Adebayo Adeleye

Personal information
- Date of birth: 17 May 2000 (age 26)
- Place of birth: Warri, Nigeria
- Height: 1.80 m (5 ft 11 in)
- Position: Goalkeeper

Team information
- Current team: Zakynthos
- Number: 24

Youth career
- 0000–2018: B-United Football Academy
- 2018–2019: Hapoel Jerusalem

Senior career*
- Years: Team / Apps / (Gls)
- 2019–2020: Hapoel Katamon / 33 / (0)
- 2020–2024: Hapoel Jerusalem / 103 / (0)
- 2024–2025: Enosis Neon Paralimni / 30 / (0)
- 2025–2026: Volos / 0 / (0)
- 2026: Enosis Neon Paralimni / 7 / (0)
- 2026–: Zakynthos / 1 / (0)

International career^{‡}
- 2017: Nigeria U17
- 2018: Nigeria U20
- 2023–: Nigeria / 2 / (0)

= Adebayo Adeleye =

Nigerian footballer (born 2000)

Adebayo Adeleye (born 17 May 2000) is a Nigerian professional footballer who plays as a goalkeeper for Super League Greece 2 club Zakynthos.

==Club career==
Adebayo Adeleye joined 2018 from the B-United Football Academy in the Alimosho Local Government Area of Lagos State, to Hapoel Katamon after failing to play in the Nigeria Premier League.

In August 2019, Adeleye made his senior debut for Hapoel Jerusalem in a match against Hapoel Rishon LeZion.
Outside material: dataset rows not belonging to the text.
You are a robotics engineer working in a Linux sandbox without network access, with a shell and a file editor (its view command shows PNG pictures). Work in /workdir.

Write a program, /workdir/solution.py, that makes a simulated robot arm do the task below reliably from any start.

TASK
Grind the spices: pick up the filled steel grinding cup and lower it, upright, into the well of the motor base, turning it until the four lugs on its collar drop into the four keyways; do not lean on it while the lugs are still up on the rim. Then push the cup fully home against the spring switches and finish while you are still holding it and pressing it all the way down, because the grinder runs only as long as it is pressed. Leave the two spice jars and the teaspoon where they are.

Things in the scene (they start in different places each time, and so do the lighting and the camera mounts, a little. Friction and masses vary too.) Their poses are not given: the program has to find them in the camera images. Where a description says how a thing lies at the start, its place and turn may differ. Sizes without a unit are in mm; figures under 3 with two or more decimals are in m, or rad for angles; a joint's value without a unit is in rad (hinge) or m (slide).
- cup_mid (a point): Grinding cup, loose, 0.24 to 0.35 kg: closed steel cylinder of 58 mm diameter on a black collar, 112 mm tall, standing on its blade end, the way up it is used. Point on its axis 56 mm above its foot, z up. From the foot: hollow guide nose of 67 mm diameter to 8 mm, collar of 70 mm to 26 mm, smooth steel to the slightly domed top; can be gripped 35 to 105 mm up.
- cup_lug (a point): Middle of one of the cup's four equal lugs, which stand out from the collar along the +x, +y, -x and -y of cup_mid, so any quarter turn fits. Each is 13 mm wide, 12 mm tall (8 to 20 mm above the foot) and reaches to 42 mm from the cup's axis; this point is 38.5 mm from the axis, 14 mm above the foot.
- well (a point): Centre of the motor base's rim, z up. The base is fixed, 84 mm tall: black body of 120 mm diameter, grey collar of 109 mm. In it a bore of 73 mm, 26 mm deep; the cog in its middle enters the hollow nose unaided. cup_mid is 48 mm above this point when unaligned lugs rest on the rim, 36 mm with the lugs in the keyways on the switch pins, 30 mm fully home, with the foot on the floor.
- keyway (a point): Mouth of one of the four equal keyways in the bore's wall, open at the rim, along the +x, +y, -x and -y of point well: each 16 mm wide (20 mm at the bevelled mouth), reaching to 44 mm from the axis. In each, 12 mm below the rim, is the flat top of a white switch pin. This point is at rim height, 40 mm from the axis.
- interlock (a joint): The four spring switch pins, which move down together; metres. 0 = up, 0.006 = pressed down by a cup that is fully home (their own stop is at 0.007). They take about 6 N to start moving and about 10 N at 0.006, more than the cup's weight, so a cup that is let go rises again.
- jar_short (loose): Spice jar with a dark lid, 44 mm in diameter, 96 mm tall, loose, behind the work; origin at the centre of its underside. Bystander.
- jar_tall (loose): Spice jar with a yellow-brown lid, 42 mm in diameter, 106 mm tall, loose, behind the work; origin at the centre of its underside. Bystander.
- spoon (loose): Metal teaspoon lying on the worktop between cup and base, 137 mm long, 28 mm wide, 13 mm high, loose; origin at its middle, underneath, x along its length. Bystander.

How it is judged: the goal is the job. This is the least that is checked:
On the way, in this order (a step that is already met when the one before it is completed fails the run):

The following season, he helped his club to promotion to the Israeli Premier League with 19 clean sheets after they finished as runners-up in the Liga Leumit. Following promotion, he made his professional debut in August 2021, keeping a clean sheet in a 0–0 draw with Hapoel Nof HaGalil.

On 2 July 2024 signed for the Cypriot First Division club Enosis Neon Paralimni.

==International career==
Adeleye was part of the Nigeria U17 in 2017 and 2018 of the Nigeria national under-20 football team. In June 2022, he received his first call-up to the senior squad. On 18 June 2023, he made his senior international debut in a 3–2 win over Sierra Leone.